3.  SOURCES OF FUNDING

  Official support for cancer research comes at the interface between the Research Councils, mainly the Medical Research Council, and the Department of Health. The precise source of funds matters less than the overall level of support that is available. Some activities, notably clinical trials (above) are a legitimate call on the Department of Health's R&D budget.

  It is of crucial importance that, as a nation, we cease to rely as much as at present on charitable funds. The public is not aware of the low level of official funding available for cancer research, a position that can only be sustained by virtue of the generosity of the public in their support of cancer research charities.
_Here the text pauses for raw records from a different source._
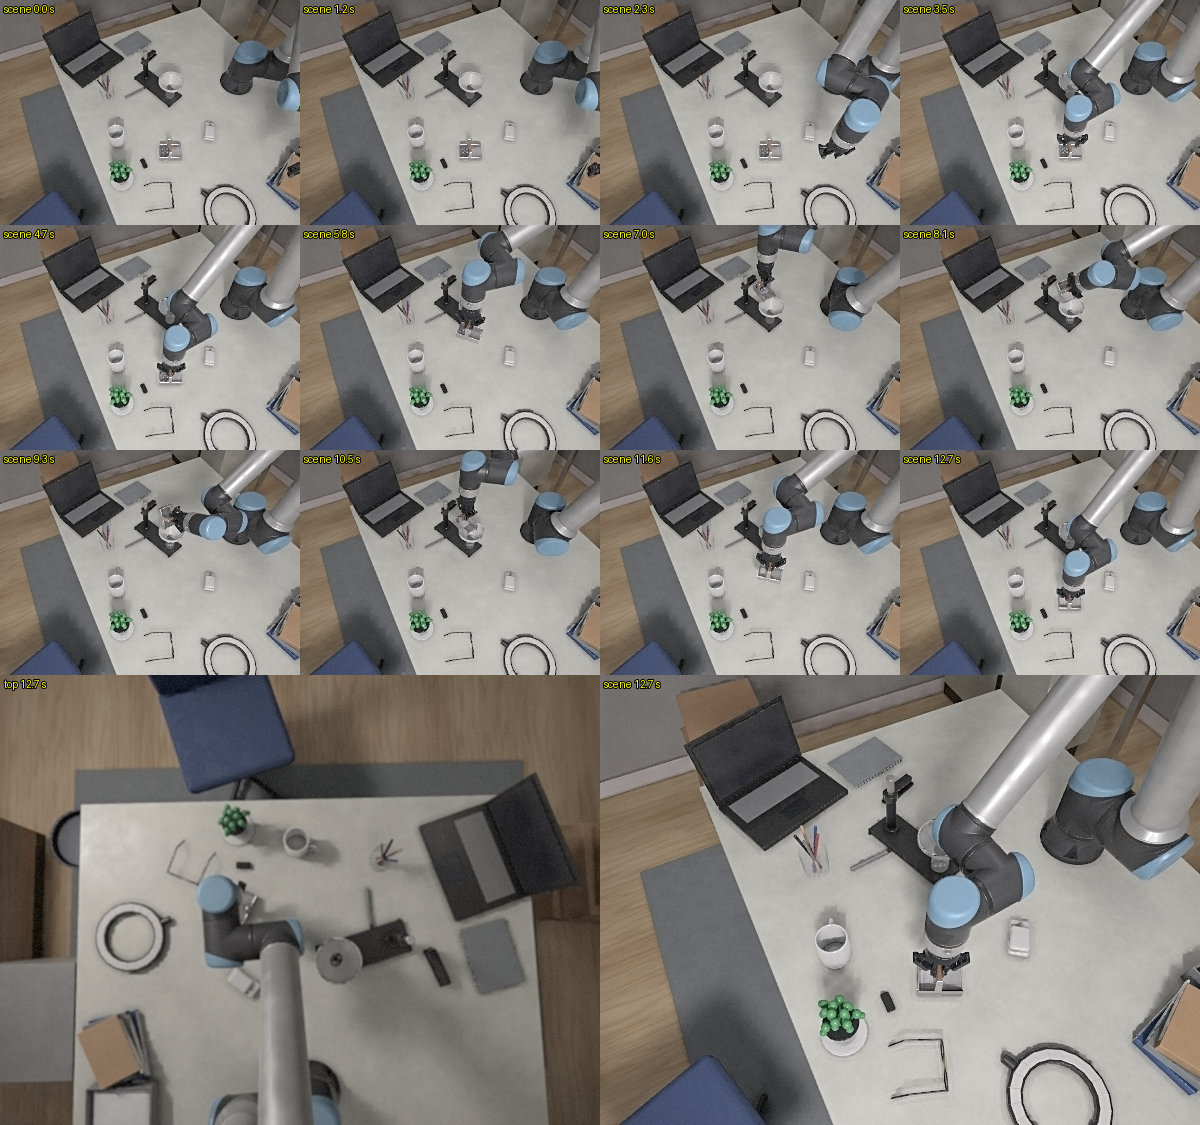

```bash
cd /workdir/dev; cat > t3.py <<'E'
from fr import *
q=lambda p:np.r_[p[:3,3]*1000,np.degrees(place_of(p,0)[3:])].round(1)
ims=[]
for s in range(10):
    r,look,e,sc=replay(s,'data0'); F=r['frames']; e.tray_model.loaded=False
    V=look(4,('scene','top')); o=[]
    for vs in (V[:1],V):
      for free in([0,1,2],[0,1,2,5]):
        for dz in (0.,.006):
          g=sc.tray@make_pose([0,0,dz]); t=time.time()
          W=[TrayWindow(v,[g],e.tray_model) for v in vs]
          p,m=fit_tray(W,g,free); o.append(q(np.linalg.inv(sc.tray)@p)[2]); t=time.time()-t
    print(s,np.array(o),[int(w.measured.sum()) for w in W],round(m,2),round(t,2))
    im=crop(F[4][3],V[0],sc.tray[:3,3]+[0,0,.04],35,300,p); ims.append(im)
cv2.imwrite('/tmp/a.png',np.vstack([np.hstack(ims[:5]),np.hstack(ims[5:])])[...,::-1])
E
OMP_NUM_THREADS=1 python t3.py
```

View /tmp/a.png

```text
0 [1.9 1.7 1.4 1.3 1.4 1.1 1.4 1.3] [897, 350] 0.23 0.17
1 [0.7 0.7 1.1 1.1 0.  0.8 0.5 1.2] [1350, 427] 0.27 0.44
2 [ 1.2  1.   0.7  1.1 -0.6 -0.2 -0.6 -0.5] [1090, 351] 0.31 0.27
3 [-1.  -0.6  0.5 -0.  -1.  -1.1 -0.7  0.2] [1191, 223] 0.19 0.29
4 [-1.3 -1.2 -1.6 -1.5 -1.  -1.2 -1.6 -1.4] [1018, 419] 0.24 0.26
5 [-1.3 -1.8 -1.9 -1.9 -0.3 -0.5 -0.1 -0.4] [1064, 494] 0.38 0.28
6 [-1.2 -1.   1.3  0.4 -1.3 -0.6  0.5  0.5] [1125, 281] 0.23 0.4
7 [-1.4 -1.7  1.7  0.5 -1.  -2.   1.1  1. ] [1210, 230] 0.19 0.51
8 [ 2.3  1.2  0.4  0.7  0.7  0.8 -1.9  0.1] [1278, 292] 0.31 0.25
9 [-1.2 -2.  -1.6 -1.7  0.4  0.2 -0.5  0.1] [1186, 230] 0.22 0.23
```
Such charitable funding is of a precarious nature, and should not be relied on to be the spearhead of our national effort.

  It is also important that additional funding be available for routine clinical practice. This should be directed to cancer centres because they are able to provide continuing data on the use of new treatments. Currently, as there is not sufficient funding for new therapies it is likely that the UK will increasingly be seen as a backwater for pharmaceutical companies—in the future they may not even bother to do clinical research here. There is some evidence that this is beginning to happen already and it is a trend that needs to be reversed urgently.

  4.  We commend to the Select Committee the United States National Cancer Institute (http://www.nci.nih.gov/). The Committee should note, in particular, the scale of the National Cancer Institute's budget in relation to total government expenditure in the United States. The comparison with the United Kingdom is highly unfavourable. We also particularly recommend the way in which the NCI has provided a strategic overview of cancer research for the United States of America, and the vision set out in this overview deserves the Committee's attention.

5.  CONCLUSION

  As a nation, we have great strengths in cancer research, and many notable advances have been made in British laboratories, research institutes and hospitals. However, much more could have been done, and will be done, with a better-coordinated and better-funded national strategy.